A cryptographic attestation standard for deployed AI systems.
Version 2.1 · February 2026
Technical Specification · SSRN Working Paper [link to be added]
When you interact with an AI system, you cannot independently verify:
- Which model weights are actually responding
- Which system policy is active
- Whether routing or silent model substitution occurred during your session
- Whether configuration changed between requests
Operators can claim to run any model. There is currently no cryptographic mechanism to verify this claim. MIVP solves this.
MIVP defines a deterministic, multi-layer identity model based on cryptographic hashing and Merkle tree commitments. Four hash layers combine into a single Composite Instance Hash (CIH) that uniquely identifies a deployed model instance:
| Layer | Component | What it covers |
|---|---|---|
| MH | Model Hash | Weights, tokenizer, architecture — Merkle root over chunked artifacts |
| PH | Policy Hash | System prompt, guardrail rules, moderation layer |
| RH | Runtime Hash | Temperature, top-p, max tokens, tooling, routing flags |
| CIH | Composite Instance Hash | **SHA256(MH |
Any change to weights, policy, or runtime changes the CIH. The CIH can be cryptographically signed by the operator and verified by any client.
- Silent substitution detection — compare CIH across requests; any change signals routing or model switch
- Policy change detection — PH changes when system prompt or guardrails change
- Reproducibility — same CIH guarantees identical deployment configuration
- Audit and compliance — cryptographically verifiable identity for regulated deployments
- No trusted hardware required — format-agnostic, compatible with existing deployment pipelines
MIVP does not verify correctness, alignment, or safety. It verifies identity only. Identity is the prerequisite for all higher-level guarantees.

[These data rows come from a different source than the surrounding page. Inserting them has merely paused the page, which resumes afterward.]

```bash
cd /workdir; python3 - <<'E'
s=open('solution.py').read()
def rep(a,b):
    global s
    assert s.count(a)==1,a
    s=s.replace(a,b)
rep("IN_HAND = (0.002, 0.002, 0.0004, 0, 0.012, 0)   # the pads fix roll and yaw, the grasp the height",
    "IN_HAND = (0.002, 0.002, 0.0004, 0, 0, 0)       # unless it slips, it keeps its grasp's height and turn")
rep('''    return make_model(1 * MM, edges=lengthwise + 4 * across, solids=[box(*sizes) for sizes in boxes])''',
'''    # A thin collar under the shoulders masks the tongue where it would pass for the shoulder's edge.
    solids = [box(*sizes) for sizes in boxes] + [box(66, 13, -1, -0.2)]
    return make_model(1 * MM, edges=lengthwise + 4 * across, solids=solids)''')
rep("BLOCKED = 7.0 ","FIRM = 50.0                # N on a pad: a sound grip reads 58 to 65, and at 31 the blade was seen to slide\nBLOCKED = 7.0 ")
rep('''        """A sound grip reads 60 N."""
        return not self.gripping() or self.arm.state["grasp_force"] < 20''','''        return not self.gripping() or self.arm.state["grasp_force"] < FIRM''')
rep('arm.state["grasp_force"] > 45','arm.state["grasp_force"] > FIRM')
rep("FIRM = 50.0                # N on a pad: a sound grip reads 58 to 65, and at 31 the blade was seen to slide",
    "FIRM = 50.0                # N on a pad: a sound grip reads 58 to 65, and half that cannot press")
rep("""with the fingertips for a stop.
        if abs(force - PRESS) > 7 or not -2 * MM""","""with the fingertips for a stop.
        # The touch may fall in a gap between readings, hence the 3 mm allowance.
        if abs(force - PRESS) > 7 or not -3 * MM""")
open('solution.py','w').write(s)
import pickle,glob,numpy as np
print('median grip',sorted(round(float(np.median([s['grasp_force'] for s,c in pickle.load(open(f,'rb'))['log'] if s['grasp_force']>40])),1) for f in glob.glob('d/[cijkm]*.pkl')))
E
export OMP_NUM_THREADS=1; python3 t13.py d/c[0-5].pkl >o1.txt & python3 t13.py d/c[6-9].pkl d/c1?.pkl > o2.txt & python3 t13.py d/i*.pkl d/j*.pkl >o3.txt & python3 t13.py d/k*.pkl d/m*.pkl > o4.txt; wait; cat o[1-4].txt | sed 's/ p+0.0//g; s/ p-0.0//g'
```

MIVP follows the pattern of established internet trust infrastructure:
- HTTPS replaced HTTP for transport identity
- Code signing replaced unsigned executables
- Secure Boot replaced unsigned firmware
In each case, systems capable of producing verifiable identity proofs gained structural advantages. MIVP applies this pattern to AI model identity.
The full specification (MIVP_2_1_Complete_Specification.pdf) includes:
- Core protocol — four hash layers, CIH construction, attestation format, verification procedure
- Appendix A — Merkle specification for model weights (chunking, tree construction, carry-up logic, test vectors)
- Appendix B — Policy canonicalization (field-level normalization, JSON serialization rules)
- Appendix C — Composite Instance Hash specification
- Appendix D — Runtime Hash specification
- Appendix E — Instance Attestation format
- Appendix F — Session Continuity Protocol (ASK/ORK model)
- Appendix G — Normative test vectors (implementations MUST produce byte-identical CIH values)
- Appendix H — Structural adoption dynamics
- Appendix I — Implementation guidance for deterministic compliance (critical failure modes for LLM-generated code)
No reference implementation exists yet.
The specification is complete and includes normative test vectors (Appendix G) and explicit implementation constraints (Appendix I) designed to prevent the most common failure modes in LLM-assisted code generation.
If you implement MIVP, the test vectors in Appendix G are your compliance baseline: byte-identical CIH output is required for interoperability.
MIVP and the Alexandria Protocol address complementary verification problems:
- MIVP verifies which system produced a knowledge claim — model identity, policy, configuration
- Alexandria verifies the epistemic structure of the claim itself — derivation path, assumptions, revision history
Together they provide end-to-end verifiability: from the identity of the system that generated a claim, to the structural integrity of the claim itself.
H.-Steffen Rentschler
Independent researcher
SSRN author
MIT. Implement freely, cite honestly.